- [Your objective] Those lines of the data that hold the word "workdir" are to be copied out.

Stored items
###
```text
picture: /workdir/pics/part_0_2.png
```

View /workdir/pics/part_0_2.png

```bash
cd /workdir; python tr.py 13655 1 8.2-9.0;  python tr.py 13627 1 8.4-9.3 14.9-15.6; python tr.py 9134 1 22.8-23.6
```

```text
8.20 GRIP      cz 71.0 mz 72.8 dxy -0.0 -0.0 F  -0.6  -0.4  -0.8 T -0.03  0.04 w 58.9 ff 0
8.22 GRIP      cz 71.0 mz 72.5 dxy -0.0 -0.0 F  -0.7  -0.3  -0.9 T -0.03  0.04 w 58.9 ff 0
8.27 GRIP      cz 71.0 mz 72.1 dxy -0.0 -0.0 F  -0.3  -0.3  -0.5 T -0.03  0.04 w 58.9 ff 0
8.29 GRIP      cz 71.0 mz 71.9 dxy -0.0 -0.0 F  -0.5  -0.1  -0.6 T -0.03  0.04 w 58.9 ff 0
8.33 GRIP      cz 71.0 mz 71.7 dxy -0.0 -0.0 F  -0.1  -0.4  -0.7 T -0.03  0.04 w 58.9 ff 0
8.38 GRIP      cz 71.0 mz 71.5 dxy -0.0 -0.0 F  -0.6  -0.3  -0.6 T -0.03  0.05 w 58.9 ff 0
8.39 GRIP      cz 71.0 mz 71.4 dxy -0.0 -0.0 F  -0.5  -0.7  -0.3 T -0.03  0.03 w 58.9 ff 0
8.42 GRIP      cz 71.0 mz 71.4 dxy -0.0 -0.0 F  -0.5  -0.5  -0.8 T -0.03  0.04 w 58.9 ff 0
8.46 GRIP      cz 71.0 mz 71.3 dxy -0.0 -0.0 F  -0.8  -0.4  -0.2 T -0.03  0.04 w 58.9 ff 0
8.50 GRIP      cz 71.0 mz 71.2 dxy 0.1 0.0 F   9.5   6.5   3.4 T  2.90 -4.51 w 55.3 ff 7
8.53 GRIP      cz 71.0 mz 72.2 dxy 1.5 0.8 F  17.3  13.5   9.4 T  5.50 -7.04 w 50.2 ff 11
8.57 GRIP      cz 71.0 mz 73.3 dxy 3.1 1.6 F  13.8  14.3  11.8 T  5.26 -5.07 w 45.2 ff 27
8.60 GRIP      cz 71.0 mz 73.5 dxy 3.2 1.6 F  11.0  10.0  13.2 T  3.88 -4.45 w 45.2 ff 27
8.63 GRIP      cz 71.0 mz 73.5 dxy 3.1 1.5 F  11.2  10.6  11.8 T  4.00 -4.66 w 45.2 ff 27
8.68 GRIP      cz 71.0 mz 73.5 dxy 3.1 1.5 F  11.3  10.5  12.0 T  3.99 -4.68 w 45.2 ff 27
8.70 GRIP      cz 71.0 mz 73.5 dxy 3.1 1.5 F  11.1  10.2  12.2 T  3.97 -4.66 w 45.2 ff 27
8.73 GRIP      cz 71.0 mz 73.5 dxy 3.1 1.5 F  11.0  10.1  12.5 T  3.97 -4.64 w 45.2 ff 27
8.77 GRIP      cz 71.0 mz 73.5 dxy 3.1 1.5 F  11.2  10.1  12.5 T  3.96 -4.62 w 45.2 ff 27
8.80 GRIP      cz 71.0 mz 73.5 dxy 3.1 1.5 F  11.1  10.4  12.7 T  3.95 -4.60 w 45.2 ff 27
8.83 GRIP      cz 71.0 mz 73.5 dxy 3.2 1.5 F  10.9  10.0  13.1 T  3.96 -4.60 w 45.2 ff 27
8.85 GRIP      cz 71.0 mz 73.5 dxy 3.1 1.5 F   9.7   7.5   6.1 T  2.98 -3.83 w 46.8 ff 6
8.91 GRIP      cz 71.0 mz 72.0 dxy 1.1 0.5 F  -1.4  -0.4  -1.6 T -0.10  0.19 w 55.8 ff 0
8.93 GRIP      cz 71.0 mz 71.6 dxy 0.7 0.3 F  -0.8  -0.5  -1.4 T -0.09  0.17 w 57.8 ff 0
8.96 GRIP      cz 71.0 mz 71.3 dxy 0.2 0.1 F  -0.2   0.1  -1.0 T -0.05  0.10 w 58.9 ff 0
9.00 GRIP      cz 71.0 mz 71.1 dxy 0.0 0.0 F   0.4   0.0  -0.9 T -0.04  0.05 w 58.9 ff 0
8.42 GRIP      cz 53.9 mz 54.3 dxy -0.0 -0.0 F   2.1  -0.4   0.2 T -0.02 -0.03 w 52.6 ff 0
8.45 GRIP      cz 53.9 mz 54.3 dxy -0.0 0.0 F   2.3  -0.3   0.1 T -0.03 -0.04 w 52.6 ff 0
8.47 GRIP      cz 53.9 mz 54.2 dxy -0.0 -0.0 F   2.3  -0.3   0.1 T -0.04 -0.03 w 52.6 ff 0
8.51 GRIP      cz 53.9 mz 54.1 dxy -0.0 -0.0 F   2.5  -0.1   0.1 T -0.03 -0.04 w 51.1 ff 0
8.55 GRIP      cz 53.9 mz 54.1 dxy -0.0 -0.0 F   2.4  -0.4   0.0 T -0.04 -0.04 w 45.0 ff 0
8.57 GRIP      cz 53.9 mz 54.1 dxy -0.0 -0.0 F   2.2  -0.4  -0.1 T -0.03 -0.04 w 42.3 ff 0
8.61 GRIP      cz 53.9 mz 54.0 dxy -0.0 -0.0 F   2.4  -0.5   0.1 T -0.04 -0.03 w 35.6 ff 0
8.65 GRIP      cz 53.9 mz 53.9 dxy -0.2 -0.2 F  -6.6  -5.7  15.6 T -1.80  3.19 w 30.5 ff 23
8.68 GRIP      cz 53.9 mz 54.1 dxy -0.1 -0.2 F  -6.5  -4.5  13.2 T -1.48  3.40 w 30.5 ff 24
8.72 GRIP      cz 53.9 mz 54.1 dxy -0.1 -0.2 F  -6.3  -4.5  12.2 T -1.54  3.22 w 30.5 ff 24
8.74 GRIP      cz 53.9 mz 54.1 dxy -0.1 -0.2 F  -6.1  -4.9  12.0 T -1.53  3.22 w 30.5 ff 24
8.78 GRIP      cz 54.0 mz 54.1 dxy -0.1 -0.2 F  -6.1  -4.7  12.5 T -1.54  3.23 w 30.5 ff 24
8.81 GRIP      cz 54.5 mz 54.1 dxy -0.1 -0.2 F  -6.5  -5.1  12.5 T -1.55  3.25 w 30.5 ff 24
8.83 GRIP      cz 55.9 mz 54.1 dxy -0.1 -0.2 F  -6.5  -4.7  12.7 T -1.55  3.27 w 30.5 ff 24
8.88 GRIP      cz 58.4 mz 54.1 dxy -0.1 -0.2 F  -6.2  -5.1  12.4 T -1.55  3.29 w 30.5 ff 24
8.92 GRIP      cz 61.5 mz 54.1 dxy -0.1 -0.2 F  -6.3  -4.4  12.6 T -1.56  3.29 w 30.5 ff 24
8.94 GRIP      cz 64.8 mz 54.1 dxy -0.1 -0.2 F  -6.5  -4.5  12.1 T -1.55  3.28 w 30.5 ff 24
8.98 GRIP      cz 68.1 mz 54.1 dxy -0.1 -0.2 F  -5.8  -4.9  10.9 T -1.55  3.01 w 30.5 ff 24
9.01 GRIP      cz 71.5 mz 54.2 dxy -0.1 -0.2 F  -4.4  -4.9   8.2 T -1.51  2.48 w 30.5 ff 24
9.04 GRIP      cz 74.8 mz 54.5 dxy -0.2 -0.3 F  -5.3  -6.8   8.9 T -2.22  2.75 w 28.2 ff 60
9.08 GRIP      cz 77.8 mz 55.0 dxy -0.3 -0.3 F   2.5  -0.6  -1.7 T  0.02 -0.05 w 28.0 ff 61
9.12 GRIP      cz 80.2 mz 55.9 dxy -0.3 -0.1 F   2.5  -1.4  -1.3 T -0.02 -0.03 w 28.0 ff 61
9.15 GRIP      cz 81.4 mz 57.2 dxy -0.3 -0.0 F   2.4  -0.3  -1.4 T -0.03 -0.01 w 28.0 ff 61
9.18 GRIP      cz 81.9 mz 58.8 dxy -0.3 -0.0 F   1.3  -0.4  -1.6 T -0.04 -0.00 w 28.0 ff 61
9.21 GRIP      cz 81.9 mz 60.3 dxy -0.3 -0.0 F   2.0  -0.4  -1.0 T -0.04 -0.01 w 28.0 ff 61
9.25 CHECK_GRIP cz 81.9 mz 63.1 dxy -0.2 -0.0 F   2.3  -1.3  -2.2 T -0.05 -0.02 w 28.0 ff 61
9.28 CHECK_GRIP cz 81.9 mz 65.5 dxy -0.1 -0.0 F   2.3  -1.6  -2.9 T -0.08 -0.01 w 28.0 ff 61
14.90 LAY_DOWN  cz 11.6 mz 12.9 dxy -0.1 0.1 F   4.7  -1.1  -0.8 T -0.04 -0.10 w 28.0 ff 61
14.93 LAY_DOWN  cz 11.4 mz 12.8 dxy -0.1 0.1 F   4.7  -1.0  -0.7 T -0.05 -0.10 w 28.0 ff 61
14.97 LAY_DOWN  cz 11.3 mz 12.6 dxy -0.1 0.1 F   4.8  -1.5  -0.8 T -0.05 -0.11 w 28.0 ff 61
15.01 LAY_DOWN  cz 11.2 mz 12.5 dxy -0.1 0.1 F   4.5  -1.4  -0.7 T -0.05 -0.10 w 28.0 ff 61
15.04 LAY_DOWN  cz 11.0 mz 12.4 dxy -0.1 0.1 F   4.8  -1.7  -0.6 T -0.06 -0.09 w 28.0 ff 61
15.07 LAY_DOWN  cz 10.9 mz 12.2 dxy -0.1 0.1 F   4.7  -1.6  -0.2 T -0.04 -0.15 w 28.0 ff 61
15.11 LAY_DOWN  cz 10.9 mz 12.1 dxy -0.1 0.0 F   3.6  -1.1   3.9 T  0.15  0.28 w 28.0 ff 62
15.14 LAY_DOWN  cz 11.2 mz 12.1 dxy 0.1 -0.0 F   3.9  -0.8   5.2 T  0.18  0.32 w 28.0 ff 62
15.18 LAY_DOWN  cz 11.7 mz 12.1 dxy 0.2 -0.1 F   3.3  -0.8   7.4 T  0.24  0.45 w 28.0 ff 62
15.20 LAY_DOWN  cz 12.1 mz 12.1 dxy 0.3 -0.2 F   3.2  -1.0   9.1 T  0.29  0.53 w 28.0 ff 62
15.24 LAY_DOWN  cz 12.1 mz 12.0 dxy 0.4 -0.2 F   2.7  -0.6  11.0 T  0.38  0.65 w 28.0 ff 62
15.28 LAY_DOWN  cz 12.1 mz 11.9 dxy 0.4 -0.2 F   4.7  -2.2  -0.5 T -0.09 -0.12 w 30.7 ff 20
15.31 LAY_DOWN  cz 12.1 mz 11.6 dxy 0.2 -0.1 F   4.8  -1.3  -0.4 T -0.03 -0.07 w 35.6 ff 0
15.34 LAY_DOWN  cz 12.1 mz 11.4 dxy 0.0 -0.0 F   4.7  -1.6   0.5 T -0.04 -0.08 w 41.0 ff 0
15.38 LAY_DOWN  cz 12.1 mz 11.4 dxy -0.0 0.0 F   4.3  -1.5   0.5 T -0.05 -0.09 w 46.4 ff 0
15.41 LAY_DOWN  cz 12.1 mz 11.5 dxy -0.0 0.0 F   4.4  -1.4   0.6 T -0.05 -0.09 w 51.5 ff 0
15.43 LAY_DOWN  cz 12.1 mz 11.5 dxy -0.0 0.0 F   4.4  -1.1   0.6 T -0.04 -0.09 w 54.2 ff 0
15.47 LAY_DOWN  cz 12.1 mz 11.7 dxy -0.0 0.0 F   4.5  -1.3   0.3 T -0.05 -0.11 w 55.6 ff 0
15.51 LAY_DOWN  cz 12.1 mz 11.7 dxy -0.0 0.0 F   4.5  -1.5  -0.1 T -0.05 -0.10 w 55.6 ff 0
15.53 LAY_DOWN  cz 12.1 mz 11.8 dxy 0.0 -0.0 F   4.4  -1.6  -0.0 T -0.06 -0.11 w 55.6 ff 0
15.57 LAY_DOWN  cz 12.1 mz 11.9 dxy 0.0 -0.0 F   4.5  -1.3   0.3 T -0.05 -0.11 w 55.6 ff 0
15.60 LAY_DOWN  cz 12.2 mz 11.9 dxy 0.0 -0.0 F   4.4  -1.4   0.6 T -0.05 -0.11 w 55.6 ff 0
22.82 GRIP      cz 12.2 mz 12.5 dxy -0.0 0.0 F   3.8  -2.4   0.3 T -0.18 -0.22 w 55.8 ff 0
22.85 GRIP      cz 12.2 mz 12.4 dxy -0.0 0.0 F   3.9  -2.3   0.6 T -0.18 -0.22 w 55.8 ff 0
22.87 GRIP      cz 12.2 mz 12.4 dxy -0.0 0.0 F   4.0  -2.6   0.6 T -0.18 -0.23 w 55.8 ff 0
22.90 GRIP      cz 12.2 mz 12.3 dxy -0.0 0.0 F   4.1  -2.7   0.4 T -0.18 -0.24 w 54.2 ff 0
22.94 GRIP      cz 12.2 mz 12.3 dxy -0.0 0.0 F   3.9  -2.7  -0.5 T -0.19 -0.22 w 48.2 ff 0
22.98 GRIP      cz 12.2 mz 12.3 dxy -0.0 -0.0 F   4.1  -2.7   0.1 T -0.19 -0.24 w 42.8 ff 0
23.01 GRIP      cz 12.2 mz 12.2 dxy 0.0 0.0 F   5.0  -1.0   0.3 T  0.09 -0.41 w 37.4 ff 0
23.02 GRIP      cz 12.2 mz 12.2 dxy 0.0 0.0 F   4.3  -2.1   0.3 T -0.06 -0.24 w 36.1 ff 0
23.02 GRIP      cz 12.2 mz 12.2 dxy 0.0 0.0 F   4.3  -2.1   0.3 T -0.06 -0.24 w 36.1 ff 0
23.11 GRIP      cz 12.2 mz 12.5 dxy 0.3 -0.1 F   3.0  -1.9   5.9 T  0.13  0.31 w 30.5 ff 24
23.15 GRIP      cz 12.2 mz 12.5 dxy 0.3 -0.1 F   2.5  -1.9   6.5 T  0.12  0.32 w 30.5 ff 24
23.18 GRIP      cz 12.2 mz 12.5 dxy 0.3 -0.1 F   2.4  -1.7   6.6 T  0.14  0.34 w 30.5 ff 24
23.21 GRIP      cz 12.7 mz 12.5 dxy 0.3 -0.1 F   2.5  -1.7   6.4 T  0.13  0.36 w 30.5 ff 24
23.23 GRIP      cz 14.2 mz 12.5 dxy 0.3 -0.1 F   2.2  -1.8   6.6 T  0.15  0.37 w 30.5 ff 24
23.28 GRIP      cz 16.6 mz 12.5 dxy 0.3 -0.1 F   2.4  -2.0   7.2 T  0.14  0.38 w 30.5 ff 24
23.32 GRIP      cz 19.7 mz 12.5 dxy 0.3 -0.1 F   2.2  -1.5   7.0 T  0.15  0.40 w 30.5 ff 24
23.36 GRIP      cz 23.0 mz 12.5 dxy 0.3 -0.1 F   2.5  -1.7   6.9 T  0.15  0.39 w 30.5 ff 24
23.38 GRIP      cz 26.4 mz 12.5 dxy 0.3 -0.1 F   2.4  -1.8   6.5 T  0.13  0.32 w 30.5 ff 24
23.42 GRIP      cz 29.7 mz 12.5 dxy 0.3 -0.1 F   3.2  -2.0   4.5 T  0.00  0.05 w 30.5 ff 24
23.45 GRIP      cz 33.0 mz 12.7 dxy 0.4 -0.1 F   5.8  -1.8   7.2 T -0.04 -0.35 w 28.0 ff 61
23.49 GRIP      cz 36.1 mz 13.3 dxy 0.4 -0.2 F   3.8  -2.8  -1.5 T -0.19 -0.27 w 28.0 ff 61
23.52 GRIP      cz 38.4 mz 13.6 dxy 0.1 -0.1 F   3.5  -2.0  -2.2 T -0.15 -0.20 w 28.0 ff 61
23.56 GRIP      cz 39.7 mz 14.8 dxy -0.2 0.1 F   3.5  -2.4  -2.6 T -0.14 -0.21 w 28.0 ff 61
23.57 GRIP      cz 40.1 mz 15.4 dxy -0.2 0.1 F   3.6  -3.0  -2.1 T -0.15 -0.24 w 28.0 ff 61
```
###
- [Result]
picture: /workdir/pics/part_0_2.png
View /workdir/pics/part_0_2.png
cd /workdir; python tr.py 13655 1 8.2-9.0;  python tr.py 13627 1 8.4-9.3 14.9-15.6; python tr.py 9134 1 22.8-23.6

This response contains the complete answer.